Is there an integer $M$ and system of residues $k_i$ such that for $A_i=k_i+np_i$ we have    
  
  
*
  
*$\cup A_{i}=\mathbb{N}$
  
*With only finitely many exceptions, $k_i \gt \frac{p_i^2}{M}$

(I didn't get the motivation to require $p_i$ relatively prime to $M$. Was it just to forbid at least one prime?)
So the situation is that, as far as I know, no-one can say if $h(n) \gt \frac{p_t^2}{M}$ infinitely often, and there may even be reasons to doubt that. This is the case that you may completely change the residues each time you bring a new prime into play. In your case you want a single list of residues.Note that the choices which provide a good example for $h(n)$ may not be good for extending to $h(n+1)$.
$h(9)=39$ as shown by 
$$2, 3, 2, 5, 2, 11, 2, 3, 2, 13, 2, 23, 2, 3, 2, 7, 2, 19, 2, 3, 2, 17, 2, 5, 2, 3, 2, 11, 2, 7, 2, 3, 2, 5, 2$$
 $$ 13, 2, 3, 2, *, 2, *, 2, 3, 2, *, 2, *, 2, 3, 2, *, 2, 5, 2, 3, 2, 7, 2, *$$ 
This illustrates that $1+2n,2+3n,4+5n ,6+11n,10+13n,12+23n,16+7n,18+19n$ and $22+17n$ cover all the integers from $1$ to $67$ except for $40,42,46,48,52,60,66.$
The best we can do to extend this introducing the further primes $29,31,37,41,43$ is $h(10) \ge 42,h(11) \ge 46,h(12) \ge 48,h(13) \ge 52,h(14) \ge 60$ etc.The actual values are $46, 58, 66, 74, 90.$ But each requires a new selection of residues.
A: HINT: We first notice that if for every $(M,d)$ relatively prime there is at least one prime of the form $Mn+d$ then there are infinitely many primes of this form.
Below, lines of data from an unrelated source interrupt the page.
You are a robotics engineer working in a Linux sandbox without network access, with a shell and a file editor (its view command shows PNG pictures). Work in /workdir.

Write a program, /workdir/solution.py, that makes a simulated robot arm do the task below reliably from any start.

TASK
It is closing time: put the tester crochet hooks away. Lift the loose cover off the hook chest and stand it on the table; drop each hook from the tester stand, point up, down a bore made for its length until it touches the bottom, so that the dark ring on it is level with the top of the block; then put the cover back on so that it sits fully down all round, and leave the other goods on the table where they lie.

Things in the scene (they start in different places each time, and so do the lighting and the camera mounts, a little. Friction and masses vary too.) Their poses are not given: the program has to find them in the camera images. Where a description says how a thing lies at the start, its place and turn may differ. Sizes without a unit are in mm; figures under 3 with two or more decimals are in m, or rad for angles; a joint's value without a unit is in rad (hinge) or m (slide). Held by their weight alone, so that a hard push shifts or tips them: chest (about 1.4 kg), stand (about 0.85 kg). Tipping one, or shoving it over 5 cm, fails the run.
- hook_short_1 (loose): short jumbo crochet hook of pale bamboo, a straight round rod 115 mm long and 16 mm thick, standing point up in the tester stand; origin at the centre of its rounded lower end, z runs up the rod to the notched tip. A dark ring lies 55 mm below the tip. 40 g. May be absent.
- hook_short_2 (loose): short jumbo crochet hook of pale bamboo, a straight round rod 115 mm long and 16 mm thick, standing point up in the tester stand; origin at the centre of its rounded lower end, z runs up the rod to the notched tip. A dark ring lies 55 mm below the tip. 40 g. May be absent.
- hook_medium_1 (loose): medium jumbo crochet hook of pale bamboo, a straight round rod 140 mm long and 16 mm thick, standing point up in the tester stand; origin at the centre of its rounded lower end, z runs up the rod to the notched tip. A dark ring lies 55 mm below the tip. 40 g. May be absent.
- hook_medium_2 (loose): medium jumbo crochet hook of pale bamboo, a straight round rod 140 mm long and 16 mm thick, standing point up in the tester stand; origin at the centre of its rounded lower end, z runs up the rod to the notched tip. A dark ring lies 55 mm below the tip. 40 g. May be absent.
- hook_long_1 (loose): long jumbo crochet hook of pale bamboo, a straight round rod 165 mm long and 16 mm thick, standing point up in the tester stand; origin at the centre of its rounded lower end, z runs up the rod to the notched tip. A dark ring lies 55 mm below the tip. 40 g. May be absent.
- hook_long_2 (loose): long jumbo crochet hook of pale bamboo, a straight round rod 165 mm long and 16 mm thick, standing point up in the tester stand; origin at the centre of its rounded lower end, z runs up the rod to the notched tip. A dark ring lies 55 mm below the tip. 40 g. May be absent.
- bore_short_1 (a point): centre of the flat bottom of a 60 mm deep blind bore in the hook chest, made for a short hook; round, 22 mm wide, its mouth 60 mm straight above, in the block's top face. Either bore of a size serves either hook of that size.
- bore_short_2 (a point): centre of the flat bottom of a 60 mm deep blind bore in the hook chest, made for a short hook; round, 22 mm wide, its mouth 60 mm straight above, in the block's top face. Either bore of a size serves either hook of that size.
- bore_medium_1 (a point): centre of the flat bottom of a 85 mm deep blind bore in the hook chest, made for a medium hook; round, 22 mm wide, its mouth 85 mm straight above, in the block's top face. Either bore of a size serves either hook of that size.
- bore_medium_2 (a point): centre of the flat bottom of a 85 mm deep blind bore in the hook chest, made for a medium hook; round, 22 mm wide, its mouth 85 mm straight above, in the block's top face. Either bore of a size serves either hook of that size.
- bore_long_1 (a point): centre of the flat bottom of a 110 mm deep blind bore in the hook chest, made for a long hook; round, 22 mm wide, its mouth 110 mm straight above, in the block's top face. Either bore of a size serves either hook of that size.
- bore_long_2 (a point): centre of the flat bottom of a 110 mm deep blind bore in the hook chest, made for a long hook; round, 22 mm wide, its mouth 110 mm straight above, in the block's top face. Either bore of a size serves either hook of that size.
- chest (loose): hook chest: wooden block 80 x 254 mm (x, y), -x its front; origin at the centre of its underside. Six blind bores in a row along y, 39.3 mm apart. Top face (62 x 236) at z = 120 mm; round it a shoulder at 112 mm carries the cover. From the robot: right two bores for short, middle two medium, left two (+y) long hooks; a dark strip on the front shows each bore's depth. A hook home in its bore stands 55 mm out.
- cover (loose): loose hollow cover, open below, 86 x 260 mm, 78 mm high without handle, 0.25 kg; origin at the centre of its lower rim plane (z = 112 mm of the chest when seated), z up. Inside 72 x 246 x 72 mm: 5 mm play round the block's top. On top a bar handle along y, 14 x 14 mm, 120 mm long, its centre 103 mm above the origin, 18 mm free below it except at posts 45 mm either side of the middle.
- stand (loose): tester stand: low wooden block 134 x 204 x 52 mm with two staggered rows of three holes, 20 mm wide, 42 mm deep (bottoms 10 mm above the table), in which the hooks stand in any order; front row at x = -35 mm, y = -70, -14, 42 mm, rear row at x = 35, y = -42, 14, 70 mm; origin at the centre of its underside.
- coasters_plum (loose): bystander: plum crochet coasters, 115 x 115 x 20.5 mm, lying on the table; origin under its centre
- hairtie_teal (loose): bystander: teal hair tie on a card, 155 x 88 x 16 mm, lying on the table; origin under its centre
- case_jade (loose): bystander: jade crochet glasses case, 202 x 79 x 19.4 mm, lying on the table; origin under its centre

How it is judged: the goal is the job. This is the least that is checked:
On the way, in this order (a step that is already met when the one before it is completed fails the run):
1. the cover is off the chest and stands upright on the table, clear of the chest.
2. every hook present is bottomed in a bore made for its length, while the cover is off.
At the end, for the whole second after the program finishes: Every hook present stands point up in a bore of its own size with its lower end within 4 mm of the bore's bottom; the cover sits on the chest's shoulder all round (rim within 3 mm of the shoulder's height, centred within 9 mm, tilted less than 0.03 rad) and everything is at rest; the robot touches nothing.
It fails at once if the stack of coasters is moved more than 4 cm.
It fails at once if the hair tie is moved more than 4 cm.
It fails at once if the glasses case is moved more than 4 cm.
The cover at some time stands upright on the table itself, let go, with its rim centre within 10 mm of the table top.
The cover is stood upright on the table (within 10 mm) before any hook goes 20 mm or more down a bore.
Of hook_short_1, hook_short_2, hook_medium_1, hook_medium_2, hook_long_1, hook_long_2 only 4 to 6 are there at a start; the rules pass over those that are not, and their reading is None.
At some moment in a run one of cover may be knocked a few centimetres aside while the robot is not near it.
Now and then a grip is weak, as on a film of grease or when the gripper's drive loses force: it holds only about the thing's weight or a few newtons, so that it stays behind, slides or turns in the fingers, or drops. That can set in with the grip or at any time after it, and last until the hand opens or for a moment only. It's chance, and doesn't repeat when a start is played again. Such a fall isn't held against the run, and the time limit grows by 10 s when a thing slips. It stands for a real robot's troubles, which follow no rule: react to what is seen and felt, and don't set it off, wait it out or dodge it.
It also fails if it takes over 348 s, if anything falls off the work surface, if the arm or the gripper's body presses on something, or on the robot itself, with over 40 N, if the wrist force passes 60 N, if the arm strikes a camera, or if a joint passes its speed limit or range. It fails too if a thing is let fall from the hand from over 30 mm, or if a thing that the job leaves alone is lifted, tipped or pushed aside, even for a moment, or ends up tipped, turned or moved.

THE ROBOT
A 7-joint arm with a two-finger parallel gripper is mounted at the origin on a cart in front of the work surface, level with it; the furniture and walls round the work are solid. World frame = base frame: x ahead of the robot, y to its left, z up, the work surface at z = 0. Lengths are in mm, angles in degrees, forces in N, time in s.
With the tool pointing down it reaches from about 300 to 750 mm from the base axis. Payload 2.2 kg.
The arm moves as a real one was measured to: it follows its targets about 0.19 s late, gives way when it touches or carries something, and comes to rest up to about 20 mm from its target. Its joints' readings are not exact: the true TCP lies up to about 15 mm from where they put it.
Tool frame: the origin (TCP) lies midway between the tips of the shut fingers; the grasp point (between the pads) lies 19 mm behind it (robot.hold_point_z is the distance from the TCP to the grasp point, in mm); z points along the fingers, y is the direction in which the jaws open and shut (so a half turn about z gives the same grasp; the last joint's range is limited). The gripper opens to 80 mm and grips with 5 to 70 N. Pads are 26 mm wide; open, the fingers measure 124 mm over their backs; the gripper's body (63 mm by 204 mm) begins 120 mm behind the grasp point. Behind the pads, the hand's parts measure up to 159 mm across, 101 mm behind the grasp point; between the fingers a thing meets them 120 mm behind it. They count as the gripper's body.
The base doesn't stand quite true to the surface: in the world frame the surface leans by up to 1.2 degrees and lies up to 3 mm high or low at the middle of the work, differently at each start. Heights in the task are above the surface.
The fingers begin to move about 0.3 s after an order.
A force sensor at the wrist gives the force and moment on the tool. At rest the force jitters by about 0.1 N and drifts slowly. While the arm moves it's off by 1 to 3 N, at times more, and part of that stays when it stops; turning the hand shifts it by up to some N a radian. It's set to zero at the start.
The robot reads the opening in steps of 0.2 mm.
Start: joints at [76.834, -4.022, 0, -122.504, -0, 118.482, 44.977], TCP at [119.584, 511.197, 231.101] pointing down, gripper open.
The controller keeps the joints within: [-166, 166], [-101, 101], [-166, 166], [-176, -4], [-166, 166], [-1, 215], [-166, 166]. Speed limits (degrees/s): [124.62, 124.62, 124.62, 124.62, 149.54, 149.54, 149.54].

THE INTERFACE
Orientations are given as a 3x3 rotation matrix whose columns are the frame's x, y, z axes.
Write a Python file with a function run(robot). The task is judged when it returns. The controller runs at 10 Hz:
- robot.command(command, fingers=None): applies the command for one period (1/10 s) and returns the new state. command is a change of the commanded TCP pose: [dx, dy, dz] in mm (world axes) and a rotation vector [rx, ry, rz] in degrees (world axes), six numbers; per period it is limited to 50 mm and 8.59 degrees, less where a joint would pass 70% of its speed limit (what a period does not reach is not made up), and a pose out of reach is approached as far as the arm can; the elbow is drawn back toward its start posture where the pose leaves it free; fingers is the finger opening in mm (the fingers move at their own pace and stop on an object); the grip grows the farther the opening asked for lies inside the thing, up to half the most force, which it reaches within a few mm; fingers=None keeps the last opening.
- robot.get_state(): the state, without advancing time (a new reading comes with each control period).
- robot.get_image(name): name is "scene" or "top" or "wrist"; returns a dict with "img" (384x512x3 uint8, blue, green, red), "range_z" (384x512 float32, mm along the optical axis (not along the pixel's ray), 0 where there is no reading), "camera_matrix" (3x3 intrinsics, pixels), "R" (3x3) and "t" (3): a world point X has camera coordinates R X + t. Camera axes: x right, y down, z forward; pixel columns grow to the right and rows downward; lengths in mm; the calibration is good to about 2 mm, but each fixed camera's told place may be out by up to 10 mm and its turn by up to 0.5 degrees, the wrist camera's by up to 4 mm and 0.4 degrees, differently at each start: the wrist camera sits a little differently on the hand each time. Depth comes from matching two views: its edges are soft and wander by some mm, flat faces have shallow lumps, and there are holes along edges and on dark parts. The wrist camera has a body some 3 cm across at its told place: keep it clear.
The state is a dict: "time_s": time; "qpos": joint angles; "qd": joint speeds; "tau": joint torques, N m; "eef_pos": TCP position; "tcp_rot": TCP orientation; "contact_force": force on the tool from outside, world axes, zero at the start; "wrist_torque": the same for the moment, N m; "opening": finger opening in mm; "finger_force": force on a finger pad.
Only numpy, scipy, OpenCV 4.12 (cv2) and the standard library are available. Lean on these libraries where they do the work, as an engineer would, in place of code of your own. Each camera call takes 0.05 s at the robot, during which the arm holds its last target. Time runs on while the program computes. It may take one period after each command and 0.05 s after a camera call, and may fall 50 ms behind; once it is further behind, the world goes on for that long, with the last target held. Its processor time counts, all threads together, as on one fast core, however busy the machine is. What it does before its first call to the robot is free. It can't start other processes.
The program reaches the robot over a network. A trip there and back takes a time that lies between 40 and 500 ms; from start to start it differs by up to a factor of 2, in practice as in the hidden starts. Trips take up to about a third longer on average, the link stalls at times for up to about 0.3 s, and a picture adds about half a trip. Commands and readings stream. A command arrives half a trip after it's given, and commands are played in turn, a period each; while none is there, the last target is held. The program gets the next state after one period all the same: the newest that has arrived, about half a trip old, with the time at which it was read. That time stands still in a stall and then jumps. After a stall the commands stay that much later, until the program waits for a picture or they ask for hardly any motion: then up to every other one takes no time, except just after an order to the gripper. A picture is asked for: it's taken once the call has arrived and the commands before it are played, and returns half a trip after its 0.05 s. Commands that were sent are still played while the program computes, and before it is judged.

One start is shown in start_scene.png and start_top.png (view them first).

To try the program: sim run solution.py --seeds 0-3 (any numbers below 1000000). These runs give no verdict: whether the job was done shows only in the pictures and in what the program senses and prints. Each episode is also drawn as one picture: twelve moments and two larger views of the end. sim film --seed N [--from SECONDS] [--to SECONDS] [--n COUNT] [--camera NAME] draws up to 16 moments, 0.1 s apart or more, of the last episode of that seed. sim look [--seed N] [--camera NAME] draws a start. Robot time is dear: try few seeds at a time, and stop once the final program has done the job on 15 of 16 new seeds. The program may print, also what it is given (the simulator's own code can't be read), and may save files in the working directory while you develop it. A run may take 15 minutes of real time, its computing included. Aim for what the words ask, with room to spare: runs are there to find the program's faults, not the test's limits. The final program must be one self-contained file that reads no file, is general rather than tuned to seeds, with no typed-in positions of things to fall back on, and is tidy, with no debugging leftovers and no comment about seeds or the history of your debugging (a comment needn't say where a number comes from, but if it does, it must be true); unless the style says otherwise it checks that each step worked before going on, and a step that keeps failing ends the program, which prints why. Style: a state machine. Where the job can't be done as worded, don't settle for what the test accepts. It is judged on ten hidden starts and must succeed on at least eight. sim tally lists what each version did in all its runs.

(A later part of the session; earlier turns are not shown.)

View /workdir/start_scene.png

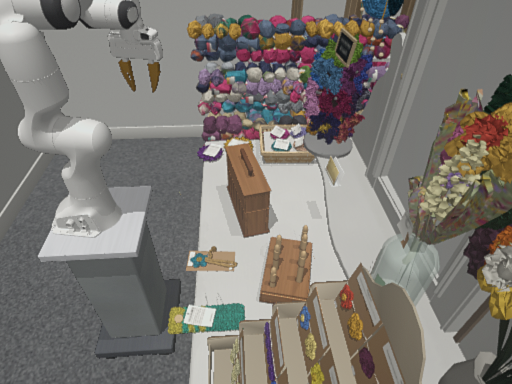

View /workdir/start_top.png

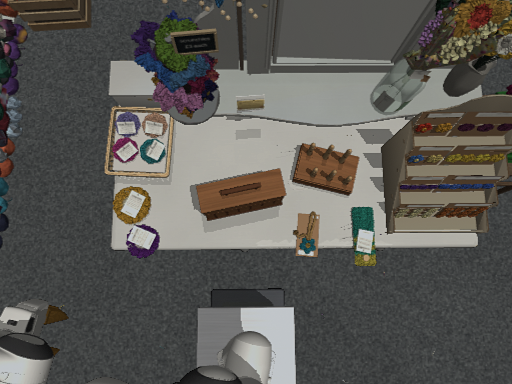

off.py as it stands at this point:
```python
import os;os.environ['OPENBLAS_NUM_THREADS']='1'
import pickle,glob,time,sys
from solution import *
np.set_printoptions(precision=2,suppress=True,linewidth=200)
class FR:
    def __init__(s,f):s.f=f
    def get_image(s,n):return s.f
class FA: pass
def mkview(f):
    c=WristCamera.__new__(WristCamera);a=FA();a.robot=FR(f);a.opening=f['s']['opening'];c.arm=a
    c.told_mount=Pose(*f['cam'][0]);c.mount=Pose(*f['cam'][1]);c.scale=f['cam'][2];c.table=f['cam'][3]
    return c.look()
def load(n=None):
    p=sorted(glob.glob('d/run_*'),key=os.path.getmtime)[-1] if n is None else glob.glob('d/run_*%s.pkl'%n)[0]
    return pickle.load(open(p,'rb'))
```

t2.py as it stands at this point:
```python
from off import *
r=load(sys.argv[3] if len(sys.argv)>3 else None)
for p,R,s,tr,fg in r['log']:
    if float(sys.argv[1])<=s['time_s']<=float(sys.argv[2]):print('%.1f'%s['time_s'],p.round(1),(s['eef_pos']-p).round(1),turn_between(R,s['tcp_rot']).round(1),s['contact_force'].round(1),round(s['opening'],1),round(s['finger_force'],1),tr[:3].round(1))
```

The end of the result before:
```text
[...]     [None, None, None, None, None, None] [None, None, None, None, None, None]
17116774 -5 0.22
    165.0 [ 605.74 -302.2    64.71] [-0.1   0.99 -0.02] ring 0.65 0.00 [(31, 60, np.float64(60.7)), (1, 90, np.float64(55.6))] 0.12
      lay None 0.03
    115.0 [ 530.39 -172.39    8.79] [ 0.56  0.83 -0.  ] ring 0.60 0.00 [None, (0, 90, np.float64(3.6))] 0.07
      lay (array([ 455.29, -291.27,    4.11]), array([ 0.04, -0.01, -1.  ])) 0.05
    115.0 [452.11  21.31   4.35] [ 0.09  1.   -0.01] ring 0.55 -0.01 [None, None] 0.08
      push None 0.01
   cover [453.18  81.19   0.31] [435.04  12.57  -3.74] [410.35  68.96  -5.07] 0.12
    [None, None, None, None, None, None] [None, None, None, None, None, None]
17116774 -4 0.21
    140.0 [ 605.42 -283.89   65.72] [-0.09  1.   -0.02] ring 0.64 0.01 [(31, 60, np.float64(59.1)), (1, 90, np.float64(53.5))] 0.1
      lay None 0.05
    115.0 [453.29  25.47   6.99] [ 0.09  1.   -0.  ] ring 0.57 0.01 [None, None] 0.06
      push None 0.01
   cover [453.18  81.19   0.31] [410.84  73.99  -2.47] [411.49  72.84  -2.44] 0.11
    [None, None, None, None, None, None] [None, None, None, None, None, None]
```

The first number that every prime $p_i$ sieves is $p_i^2$ so $n_0 +1$ must be greater than $p_i^2/M$( where $n_0$ is the first number of the previous form that $p_i$ could sieve). If a prime divides $Mn+d$ for some number n it divides exactly $M(n+p_i)+d , M(n+2p_i)+d,etc.$. We can see that we have an arithmetic progression of the form $A_i=k_i+np_i$ where $k_i=n_0+1$ . Of course we can give more  conditions for the $k_i's$ but the meaning of the question is :Can we prove Dirichlet's theorem using only this  condition? This is the reason why my conjecture is a generalisation of Dirichlet's theorem.
Same reasoning gives the modification that I give in my question for the polignac's conjecture, etc.